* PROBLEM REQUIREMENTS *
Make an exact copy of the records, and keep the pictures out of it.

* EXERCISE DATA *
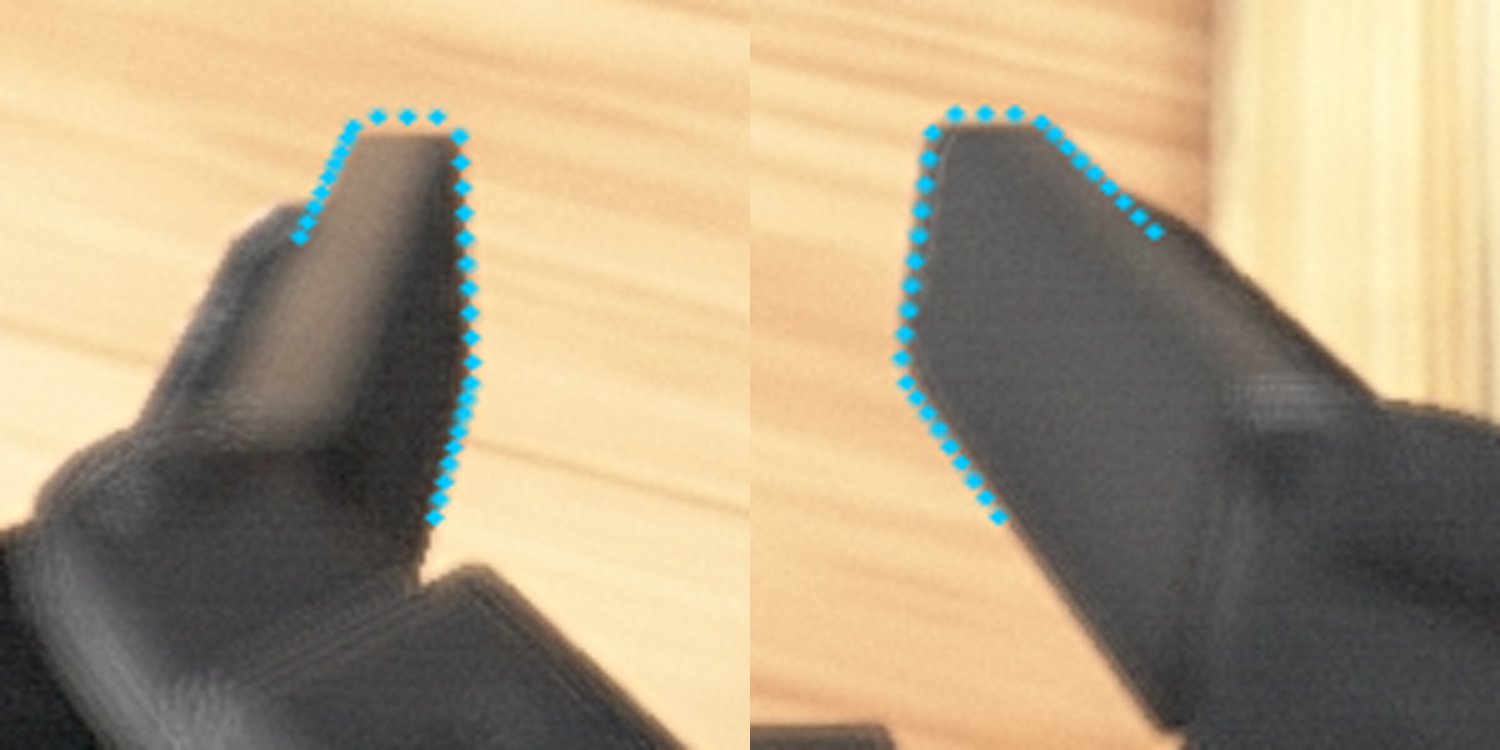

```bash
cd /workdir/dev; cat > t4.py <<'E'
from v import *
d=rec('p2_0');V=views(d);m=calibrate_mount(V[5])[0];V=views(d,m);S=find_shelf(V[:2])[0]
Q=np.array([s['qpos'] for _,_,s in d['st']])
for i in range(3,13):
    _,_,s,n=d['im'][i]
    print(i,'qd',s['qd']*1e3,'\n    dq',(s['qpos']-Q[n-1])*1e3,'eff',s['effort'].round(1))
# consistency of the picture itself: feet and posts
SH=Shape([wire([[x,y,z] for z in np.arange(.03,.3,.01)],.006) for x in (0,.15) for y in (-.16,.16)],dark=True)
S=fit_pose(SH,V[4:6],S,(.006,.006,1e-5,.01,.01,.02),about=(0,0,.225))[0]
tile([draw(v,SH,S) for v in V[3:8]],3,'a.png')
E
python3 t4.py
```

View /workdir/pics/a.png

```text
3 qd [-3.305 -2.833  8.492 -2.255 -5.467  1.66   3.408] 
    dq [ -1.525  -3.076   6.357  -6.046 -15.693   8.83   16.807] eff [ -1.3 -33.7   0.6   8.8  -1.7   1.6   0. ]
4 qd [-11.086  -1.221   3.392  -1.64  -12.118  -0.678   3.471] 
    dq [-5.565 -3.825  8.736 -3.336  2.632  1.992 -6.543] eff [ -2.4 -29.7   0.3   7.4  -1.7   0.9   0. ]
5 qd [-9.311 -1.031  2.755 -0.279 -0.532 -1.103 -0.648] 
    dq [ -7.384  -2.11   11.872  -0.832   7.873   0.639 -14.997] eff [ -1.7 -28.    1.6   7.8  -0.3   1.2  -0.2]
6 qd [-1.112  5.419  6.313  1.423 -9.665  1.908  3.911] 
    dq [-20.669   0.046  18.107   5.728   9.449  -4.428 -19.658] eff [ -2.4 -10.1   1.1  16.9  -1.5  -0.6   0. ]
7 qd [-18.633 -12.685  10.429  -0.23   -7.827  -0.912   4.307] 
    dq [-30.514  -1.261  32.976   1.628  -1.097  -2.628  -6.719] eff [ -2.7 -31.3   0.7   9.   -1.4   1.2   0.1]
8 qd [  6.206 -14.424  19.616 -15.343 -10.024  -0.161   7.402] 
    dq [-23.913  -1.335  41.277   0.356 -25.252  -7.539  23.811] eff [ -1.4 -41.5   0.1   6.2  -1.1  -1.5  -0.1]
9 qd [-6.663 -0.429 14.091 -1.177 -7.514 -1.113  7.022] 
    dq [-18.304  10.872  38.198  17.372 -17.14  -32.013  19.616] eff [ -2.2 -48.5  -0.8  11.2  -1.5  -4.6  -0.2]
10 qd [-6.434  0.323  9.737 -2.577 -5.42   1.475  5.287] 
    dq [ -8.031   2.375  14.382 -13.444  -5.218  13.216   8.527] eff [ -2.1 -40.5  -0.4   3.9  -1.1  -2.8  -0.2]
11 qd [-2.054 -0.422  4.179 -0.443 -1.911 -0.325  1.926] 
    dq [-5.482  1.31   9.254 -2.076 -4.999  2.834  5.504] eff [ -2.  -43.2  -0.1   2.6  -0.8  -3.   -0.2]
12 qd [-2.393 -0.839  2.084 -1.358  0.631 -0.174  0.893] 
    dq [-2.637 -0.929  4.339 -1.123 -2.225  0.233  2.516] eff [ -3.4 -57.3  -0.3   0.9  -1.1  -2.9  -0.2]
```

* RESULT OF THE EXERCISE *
```bash
cd /workdir/dev; cat > t4.py <<'E'
from v import *
d=rec('p2_0');V=views(d);m=calibrate_mount(V[5])[0];V=views(d,m);S=find_shelf(V[:2])[0]
Q=np.array([s['qpos'] for _,_,s in d['st']])
for i in range(3,13):
    _,_,s,n=d['im'][i]
    print(i,'qd',s['qd']*1e3,'\n    dq',(s['qpos']-Q[n-1])*1e3,'eff',s['effort'].round(1))
# consistency of the picture itself: feet and posts
SH=Shape([wire([[x,y,z] for z in np.arange(.03,.3,.01)],.006) for x in (0,.15) for y in (-.16,.16)],dark=True)
S=fit_pose(SH,V[4:6],S,(.006,.006,1e-5,.01,.01,.02),about=(0,0,.225))[0]
tile([draw(v,SH,S) for v in V[3:8]],3,'a.png')
E
python3 t4.py
```

View /workdir/pics/a.png

```text
3 qd [-3.305 -2.833  8.492 -2.255 -5.467  1.66   3.408] 
    dq [ -1.525  -3.076   6.357  -6.046 -15.693   8.83   16.807] eff [ -1.3 -33.7   0.6   8.8  -1.7   1.6   0. ]
4 qd [-11.086  -1.221   3.392  -1.64  -12.118  -0.678   3.471] 
    dq [-5.565 -3.825  8.736 -3.336  2.632  1.992 -6.543] eff [ -2.4 -29.7   0.3   7.4  -1.7   0.9   0. ]
5 qd [-9.311 -1.031  2.755 -0.279 -0.532 -1.103 -0.648] 
    dq [ -7.384  -2.11   11.872  -0.832   7.873   0.639 -14.997] eff [ -1.7 -28.    1.6   7.8  -0.3   1.2  -0.2]
6 qd [-1.112  5.419  6.313  1.423 -9.665  1.908  3.911] 
    dq [-20.669   0.046  18.107   5.728   9.449  -4.428 -19.658] eff [ -2.4 -10.1   1.1  16.9  -1.5  -0.6   0. ]
7 qd [-18.633 -12.685  10.429  -0.23   -7.827  -0.912   4.307] 
    dq [-30.514  -1.261  32.976   1.628  -1.097  -2.628  -6.719] eff [ -2.7 -31.3   0.7   9.   -1.4   1.2   0.1]
8 qd [  6.206 -14.424  19.616 -15.343 -10.024  -0.161   7.402] 
    dq [-23.913  -1.335  41.277   0.356 -25.252  -7.539  23.811] eff [ -1.4 -41.5   0.1   6.2  -1.1  -1.5  -0.1]
9 qd [-6.663 -0.429 14.091 -1.177 -7.514 -1.113  7.022] 
    dq [-18.304  10.872  38.198  17.372 -17.14  -32.013  19.616] eff [ -2.2 -48.5  -0.8  11.2  -1.5  -4.6  -0.2]
10 qd [-6.434  0.323  9.737 -2.577 -5.42   1.475  5.287] 
    dq [ -8.031   2.375  14.382 -13.444  -5.218  13.216   8.527] eff [ -2.1 -40.5  -0.4   3.9  -1.1  -2.8  -0.2]
11 qd [-2.054 -0.422  4.179 -0.443 -1.911 -0.325  1.926] 
    dq [-5.482  1.31   9.254 -2.076 -4.999  2.834  5.504] eff [ -2.  -43.2  -0.1   2.6  -0.8  -3.   -0.2]
12 qd [-2.393 -0.839  2.084 -1.358  0.631 -0.174  0.893] 
    dq [-2.637 -0.929  4.339 -1.123 -2.225  0.233  2.516] eff [ -3.4 -57.3  -0.3   0.9  -1.1  -2.9  -0.2]
```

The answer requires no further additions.